Patrick O´Donovan: In among these unfamiliar shapes, there were the visitors, and they were not dwarfed by the show, they were part of it. There were the thousands of women whose feet hurt and weren´t going to give up. There were clusters of fierce little boys, filled with their secret purposes. There were suspicious housewives who wondered what they´d have to buy the disappointed ones who wanted free samples. There were the militant individualists who weren´t going to take any notice of the officious arrows, and blame the organisers when they got lost. There were the lovers that were indifferent to it all. There were people who began to feel uncomfortable yet hesitated to ask. There were cautious intellectuals who´d seen better in Stockholm and Paris There were the foreigners in un-English clothes who secretly got stared at behind their backs, while they were often amazed at this spectacle of the British at their ease. There were people who wanted tea, and people who wanted a four course dinner with two sorts of wine. And all of them in a special mood, slightly excited, slightly exaggerated. A mood that had been made by the building, the colour and the music.

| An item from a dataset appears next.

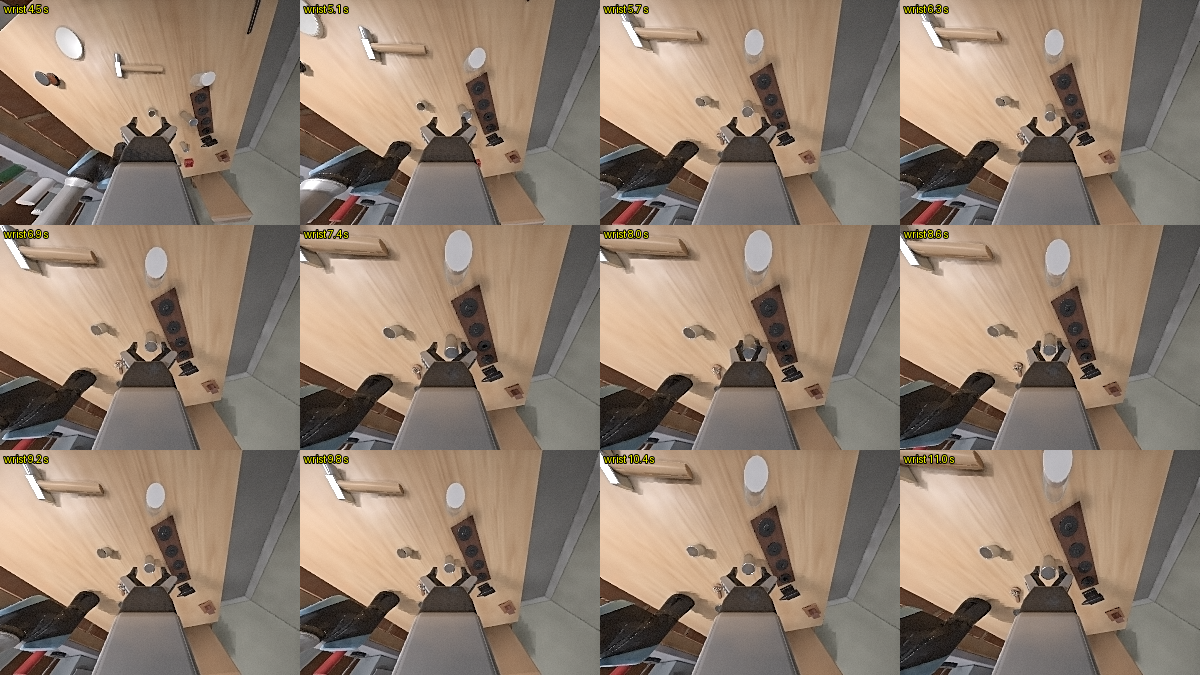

Sir Hugh Casson: One of the greatest successes of the South Bank was the North Bank, a great stone drop curtain of familiar buildings, familiar, but here perhaps really seen for the first time. We used this existing scenery with care, emphasising, exaggerating, screening. Big Ben was withheld from view and then suddenly revealed, a Victorian block of flats looked like a fairy palace crowned with a forest of flags and turrets. The dome of St Paul´s floated above London but beneath a mobile sculpture. And we used other fixtures too, a barge dock that had been exposed by the bombing, was patched and painted to serve as a yacht basin. The old ship tower was topped with a radar device. The site wasn´t bulldozed flat like a pre-war housing site just to make things easy and level and dull. There were flights of steps that led from one area to another. They formed plinths for buildings or settings for fountains. They linked or separated, they dramatised or played down.

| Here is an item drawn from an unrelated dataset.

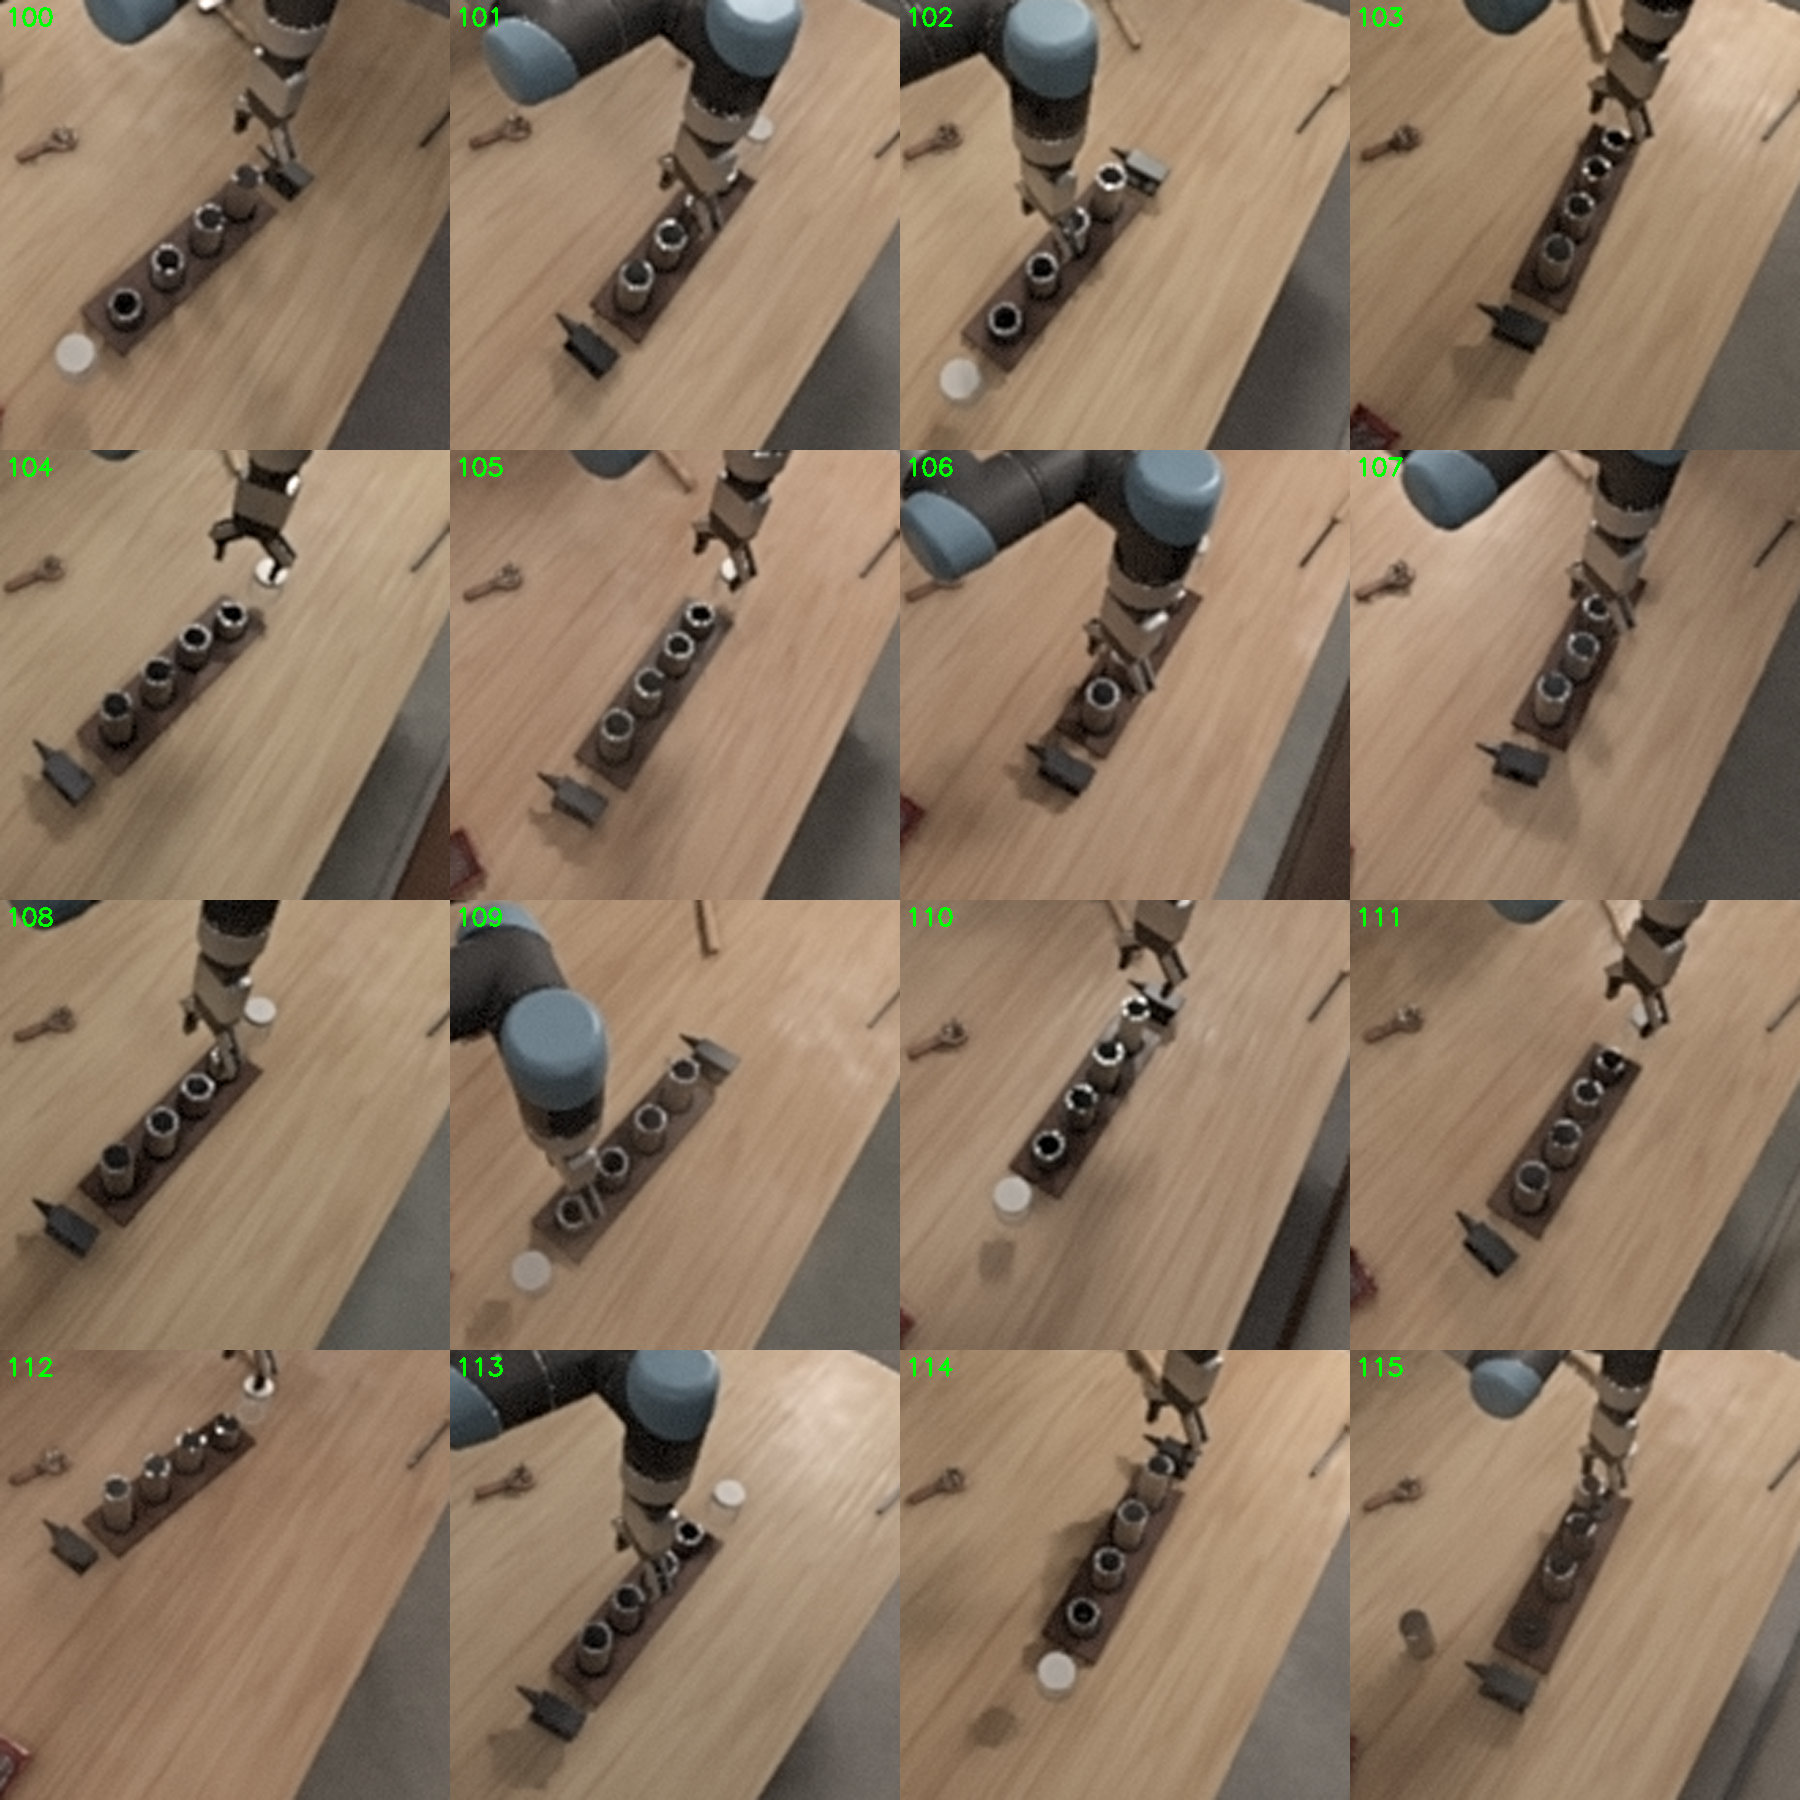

Patrick O´Donovan: Buildings are the settings in which men move, and they can affect his way of life almost as much as his diet and his clothing. A well designed town is part of his wealth. Here at the South Bank there was a blueprint for new towns, light hearted, sensible, not too dear, practical and never boring. It was also the setting for the pageantry that British people love. It was a setting for the horrible things that happen under English skies. This is a time when the lights go on in the ordinary streets and people think of what to do and where to go. This is the time when night falls in the city and across the river, and cars glisten in the street lights. The noise in the business districts drains away and in the suburban roads there´s only the sound of quick feet on a pavement. There was half an hour when the lights struggled with what was left of the day. And then in the artificial glitter the music took charge, and then it was most lovely and least serious. It is not a usual custom for people to dance in public in England, but here the place and the occasion seemed to demand it. People enjoyed this, even if they had to dance grotesquely in overcoats and late in the year. It may have taught the men who are building our cities something, it may have given impetus to a new approach to building here in Britain. But for ordinary people, it was fun. There were no resounding proud messages here, no one was taught to hate anything, At a time when nations were becoming assertive and more intolerant, here was a national exhibition that avoided these emotions, and tried to stay rational. In a bad year in the world´s history, it had a spiritual quality that is worth remembering.